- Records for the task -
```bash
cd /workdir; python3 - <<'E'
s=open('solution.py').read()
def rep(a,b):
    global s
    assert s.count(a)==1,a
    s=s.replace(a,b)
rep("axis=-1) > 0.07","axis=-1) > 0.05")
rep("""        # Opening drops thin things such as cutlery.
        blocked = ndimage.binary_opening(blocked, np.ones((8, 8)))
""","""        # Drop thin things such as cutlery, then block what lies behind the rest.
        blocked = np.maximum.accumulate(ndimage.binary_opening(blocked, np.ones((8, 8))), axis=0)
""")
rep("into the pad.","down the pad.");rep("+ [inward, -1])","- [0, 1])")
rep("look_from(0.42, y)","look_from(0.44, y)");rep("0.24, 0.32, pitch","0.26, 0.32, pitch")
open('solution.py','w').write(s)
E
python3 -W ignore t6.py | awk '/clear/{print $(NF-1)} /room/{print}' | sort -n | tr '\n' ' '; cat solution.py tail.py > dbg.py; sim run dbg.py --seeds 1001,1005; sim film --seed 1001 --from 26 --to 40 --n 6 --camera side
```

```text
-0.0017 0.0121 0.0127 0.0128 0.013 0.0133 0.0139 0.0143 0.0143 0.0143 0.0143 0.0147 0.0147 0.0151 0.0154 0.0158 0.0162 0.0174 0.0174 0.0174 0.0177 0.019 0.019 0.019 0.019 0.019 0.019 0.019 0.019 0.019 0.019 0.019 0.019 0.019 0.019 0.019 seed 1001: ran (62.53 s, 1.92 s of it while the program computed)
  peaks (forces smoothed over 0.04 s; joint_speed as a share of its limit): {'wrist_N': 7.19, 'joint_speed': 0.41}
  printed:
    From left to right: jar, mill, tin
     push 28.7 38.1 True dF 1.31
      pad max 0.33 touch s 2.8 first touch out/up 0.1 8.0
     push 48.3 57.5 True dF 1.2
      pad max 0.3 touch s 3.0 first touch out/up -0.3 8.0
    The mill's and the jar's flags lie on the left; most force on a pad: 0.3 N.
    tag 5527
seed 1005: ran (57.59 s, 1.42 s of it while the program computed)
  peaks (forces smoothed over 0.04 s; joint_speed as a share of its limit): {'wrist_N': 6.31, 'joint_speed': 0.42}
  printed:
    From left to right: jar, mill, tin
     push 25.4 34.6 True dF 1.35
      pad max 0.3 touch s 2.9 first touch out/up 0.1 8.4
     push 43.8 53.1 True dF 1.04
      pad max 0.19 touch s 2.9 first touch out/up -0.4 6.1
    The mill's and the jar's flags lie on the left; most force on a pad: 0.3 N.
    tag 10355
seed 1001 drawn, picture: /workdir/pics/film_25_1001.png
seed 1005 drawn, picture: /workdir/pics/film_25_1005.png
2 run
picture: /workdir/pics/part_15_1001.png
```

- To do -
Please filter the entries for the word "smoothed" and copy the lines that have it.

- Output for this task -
  peaks (forces smoothed over 0.04 s; joint_speed as a share of its limit): {'wrist_N': 7.19, 'joint_speed': 0.41}
  peaks (forces smoothed over 0.04 s; joint_speed as a share of its limit): {'wrist_N': 6.31, 'joint_speed': 0.42}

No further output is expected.